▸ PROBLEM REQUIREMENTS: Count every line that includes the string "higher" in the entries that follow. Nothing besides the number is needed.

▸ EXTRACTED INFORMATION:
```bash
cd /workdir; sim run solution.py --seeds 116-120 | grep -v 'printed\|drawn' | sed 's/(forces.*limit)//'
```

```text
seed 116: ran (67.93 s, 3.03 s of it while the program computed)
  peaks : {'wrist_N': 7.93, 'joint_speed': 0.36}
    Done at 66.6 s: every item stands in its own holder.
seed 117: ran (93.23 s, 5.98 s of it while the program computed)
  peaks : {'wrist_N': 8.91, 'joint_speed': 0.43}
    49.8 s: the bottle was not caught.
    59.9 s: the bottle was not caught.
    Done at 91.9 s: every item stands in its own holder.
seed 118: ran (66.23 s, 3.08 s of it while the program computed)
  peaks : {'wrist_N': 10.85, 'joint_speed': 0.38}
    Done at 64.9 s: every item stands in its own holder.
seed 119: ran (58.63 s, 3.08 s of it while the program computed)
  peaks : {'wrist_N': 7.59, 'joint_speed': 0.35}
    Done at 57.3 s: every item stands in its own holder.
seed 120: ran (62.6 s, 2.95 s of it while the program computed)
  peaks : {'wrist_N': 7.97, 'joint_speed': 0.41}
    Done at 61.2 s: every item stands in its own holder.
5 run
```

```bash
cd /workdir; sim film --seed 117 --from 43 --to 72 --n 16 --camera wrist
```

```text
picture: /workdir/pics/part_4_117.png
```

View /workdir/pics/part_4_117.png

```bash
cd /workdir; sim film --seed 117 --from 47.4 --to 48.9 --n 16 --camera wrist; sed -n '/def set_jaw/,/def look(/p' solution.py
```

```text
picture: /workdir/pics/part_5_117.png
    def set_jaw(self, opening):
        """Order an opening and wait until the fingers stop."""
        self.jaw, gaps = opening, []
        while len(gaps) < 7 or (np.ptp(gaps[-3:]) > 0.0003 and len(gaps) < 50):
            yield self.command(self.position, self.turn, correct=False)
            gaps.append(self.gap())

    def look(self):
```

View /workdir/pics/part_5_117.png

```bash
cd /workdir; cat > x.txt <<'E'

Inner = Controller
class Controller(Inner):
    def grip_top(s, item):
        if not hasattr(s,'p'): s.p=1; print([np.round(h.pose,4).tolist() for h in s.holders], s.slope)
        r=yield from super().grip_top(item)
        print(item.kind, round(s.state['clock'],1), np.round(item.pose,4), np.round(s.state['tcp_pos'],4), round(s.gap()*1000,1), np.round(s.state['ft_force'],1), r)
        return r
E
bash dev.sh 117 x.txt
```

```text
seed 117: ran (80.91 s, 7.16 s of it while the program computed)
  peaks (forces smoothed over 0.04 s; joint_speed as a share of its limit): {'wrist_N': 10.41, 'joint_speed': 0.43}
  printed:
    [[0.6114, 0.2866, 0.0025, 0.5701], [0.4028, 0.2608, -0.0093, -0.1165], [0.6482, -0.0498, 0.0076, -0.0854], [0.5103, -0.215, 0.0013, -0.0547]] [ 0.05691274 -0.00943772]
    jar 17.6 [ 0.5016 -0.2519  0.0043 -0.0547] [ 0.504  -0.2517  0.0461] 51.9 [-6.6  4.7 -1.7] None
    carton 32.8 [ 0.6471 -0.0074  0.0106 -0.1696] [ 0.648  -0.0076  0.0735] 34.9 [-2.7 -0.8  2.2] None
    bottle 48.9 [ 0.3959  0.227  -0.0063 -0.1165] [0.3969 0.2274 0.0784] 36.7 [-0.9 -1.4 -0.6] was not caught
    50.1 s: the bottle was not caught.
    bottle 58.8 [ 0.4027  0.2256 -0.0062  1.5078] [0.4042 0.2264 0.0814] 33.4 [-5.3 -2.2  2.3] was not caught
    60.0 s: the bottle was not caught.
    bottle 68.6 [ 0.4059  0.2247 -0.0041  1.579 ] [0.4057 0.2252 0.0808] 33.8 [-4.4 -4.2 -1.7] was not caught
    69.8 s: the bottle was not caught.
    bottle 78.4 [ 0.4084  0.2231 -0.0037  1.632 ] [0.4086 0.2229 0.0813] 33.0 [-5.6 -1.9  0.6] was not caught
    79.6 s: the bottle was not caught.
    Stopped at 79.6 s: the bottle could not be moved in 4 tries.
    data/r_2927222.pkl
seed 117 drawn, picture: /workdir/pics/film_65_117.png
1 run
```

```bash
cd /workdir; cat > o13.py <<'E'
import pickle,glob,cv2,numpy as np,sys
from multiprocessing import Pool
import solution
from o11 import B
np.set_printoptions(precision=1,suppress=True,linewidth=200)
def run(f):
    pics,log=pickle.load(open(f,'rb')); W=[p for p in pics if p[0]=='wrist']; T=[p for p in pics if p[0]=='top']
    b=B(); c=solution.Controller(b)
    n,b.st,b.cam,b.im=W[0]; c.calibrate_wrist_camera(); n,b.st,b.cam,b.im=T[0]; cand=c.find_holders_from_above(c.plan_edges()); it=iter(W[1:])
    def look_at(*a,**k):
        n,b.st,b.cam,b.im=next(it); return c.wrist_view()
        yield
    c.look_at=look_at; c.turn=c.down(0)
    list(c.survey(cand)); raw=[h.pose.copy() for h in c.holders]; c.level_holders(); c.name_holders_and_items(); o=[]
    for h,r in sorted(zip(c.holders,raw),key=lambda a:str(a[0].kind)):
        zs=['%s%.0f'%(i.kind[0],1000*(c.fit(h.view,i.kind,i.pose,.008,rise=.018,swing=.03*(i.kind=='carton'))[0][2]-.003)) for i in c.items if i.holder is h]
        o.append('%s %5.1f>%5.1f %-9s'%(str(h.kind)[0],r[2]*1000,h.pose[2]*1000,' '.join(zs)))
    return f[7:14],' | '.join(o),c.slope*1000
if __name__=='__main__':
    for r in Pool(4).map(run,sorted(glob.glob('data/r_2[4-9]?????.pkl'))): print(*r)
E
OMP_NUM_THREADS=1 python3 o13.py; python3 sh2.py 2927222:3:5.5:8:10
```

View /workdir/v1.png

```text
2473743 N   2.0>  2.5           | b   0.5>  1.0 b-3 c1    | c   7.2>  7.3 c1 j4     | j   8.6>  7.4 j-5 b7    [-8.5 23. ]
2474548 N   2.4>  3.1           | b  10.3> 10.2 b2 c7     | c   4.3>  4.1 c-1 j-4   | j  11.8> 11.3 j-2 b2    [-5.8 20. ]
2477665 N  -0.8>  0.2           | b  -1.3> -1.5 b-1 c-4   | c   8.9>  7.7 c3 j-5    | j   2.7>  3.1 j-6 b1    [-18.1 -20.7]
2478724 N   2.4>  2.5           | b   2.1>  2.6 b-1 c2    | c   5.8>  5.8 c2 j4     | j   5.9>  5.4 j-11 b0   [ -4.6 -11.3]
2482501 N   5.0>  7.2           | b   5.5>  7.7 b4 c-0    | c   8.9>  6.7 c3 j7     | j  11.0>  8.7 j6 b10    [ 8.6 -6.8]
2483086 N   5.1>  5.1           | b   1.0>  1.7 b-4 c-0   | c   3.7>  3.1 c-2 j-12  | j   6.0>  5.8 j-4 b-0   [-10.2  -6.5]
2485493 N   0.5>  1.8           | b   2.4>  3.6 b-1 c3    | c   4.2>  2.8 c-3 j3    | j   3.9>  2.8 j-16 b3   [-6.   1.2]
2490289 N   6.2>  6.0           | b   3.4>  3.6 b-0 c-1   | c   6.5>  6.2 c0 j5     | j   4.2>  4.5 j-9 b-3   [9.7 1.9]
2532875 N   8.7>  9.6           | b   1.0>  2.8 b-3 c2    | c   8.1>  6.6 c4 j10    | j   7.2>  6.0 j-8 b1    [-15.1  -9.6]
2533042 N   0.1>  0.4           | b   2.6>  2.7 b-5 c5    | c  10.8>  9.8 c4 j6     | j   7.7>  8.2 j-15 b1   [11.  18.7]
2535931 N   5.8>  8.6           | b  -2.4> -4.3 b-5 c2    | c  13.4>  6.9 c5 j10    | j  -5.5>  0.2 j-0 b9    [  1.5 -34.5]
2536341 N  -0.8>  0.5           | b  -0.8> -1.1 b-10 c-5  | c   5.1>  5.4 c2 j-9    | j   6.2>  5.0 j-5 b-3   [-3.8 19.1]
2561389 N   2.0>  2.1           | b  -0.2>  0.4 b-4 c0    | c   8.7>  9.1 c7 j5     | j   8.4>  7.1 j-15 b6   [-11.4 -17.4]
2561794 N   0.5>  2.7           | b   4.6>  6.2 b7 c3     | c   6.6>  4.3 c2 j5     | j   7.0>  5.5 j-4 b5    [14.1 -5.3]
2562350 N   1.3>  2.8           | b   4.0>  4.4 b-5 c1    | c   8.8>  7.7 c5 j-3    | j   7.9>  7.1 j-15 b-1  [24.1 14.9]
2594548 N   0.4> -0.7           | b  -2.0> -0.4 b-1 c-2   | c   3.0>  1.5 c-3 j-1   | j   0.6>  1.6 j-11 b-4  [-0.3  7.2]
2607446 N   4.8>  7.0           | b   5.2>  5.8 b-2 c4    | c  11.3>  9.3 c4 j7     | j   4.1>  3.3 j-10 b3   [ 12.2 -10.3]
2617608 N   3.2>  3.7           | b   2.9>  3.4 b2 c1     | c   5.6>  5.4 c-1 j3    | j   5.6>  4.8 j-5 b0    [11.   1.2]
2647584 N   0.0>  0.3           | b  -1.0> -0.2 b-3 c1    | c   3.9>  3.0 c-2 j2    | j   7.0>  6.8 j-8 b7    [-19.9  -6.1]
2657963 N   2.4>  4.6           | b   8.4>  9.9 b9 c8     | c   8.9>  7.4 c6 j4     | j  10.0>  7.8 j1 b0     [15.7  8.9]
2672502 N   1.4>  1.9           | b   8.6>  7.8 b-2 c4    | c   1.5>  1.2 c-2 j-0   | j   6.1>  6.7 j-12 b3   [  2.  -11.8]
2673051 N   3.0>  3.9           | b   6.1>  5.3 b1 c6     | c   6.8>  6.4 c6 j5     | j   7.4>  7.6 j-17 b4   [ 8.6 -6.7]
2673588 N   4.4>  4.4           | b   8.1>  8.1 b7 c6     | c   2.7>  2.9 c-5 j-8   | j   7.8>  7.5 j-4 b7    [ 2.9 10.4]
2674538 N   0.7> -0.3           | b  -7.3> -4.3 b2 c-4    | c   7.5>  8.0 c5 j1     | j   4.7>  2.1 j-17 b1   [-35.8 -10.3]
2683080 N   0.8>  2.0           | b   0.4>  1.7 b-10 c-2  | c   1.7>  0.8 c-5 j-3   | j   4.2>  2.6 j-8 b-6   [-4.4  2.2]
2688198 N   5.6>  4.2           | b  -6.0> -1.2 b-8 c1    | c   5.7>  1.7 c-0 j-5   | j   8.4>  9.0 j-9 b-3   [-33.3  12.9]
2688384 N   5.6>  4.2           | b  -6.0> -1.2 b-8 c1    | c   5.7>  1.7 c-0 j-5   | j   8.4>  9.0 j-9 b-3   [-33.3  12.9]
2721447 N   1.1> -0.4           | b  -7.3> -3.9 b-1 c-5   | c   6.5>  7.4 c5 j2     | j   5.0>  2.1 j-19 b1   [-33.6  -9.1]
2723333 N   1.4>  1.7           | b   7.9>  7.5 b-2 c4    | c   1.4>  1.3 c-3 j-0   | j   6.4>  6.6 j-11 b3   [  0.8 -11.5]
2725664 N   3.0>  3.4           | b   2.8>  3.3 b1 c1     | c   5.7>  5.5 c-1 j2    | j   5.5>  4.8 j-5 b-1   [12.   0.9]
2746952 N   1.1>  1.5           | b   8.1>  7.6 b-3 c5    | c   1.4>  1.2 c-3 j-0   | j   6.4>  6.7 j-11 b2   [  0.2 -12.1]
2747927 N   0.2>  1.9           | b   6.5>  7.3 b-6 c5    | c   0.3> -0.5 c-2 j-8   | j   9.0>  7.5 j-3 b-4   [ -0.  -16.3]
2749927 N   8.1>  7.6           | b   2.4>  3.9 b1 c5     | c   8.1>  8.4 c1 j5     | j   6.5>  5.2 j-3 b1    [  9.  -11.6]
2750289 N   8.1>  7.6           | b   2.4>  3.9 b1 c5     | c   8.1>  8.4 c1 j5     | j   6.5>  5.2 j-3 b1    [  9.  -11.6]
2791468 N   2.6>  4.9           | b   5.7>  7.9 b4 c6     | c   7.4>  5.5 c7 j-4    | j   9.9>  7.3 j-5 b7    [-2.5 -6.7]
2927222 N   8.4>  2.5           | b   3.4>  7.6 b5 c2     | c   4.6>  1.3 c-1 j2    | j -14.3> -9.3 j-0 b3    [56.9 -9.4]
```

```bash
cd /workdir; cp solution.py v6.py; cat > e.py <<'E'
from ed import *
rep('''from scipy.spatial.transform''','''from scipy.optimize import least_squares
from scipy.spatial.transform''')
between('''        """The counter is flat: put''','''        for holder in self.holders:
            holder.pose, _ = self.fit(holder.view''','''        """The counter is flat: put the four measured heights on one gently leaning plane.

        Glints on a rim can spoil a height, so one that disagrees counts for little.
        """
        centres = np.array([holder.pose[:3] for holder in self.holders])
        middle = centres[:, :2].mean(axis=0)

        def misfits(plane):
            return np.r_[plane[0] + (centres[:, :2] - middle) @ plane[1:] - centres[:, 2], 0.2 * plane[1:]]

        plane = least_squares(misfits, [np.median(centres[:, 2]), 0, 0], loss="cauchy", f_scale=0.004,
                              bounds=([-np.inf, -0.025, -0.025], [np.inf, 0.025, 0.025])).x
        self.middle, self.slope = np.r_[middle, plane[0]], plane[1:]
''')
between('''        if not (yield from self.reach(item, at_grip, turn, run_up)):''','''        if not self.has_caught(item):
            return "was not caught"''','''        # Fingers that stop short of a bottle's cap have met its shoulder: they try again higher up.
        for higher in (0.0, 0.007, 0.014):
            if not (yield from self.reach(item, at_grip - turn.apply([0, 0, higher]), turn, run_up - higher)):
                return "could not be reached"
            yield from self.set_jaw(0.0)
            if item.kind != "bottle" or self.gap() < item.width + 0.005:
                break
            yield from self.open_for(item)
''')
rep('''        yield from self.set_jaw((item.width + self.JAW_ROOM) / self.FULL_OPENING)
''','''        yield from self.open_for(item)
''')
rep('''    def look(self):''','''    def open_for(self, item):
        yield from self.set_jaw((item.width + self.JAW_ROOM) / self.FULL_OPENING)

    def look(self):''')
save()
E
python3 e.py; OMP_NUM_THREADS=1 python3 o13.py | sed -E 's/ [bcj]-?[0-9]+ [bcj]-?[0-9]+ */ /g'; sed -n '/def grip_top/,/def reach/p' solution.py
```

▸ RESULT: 3